I just said that ethical values lie outside the
scientific realm. I have to defend that, because many people think the other
way. They think that scientifically we should get some conclusions about moral
values.
I have several reasons for that. You see, if you
don't have a good reason, you have to have several reasons, so I have four
reasons to think that moral values lie outside the scientific realm. First, in
the past there were conflicts. The metaphysical positions have changed, and
there
44
The Meaning of It All
have been practically no effects on the ethical
views. So there must be a hint that there is an independence.

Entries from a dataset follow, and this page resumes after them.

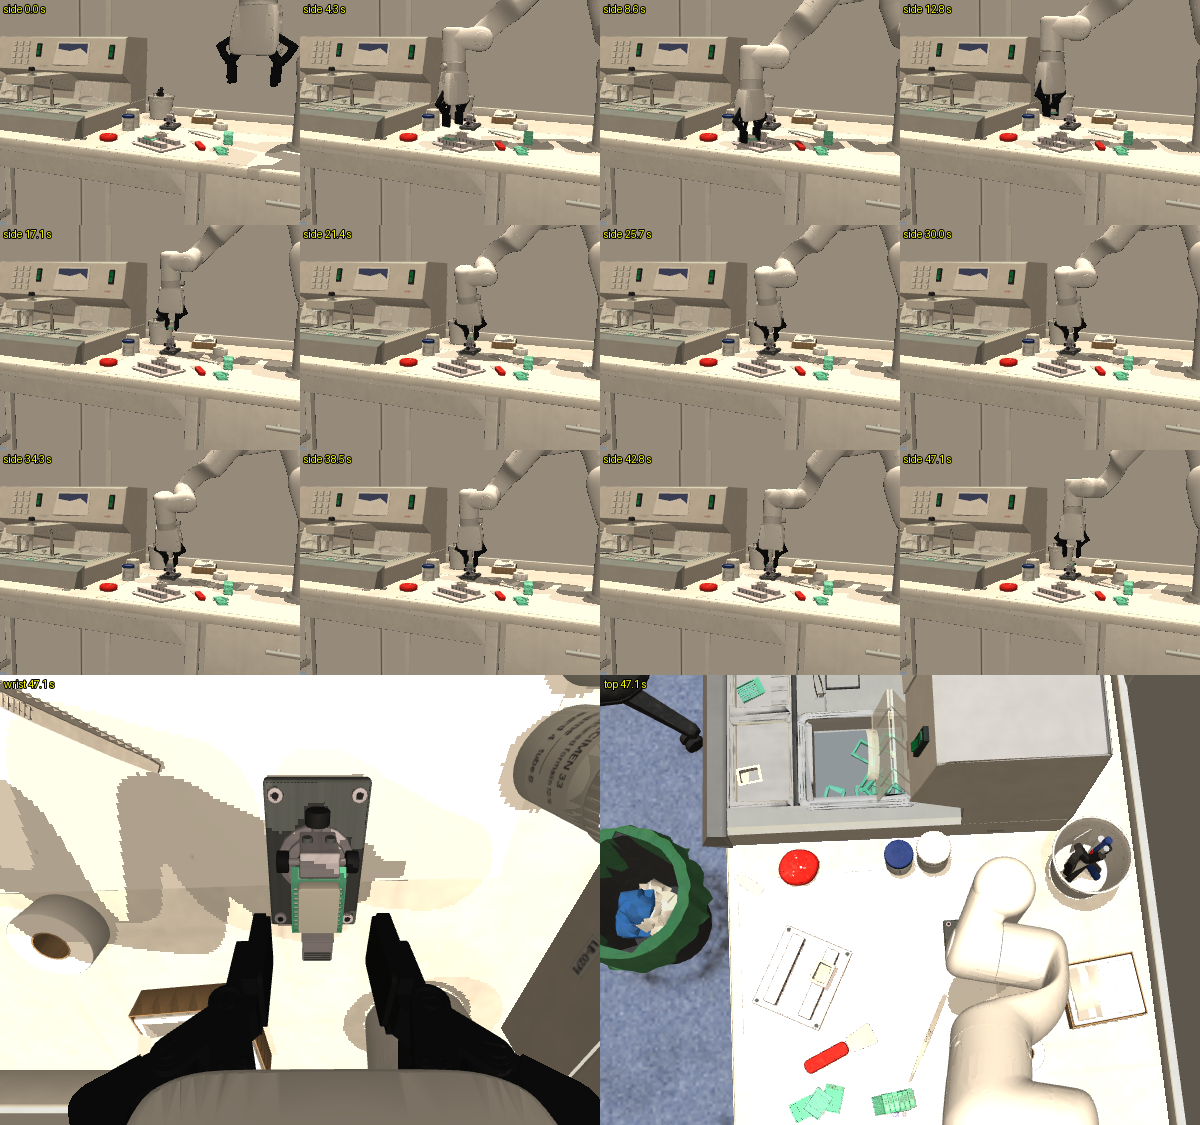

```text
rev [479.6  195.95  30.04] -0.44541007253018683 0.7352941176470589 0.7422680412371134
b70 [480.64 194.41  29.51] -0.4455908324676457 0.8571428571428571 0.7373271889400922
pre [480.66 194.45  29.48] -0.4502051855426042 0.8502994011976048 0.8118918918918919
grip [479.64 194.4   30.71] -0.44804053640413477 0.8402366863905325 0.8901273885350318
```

Second, I already pointed out that, I think at least,
there are good men who practice Christian ethics and don't believe in the
divinity of Christ. Incidentally, I forgot to say earlier that I take a
provincial view of religion. I know that there are many people here who have
religions that are not Western religions. But in a subject as broad as this it
is better to take a special example, and you have to just translate to see how
it looks if you are an Arab or a Buddhist, or whatever.
The third thing is that, as far as I know in the
gathering of scientific evidence, there doesn't seem to be anywhere, anything
that says whether the Golden Rule is a good one or not. I don't have any
evidence of it on the basis of scientific study.
And finally I would like to make a little
philosophical argument‑this I'm not very good at, but I would like to
make a little philosophical argument to explain why theoretically I think that
science and moral questions are independent. The common human problem, the big
question, always is "Should I do this?" It is a question of action.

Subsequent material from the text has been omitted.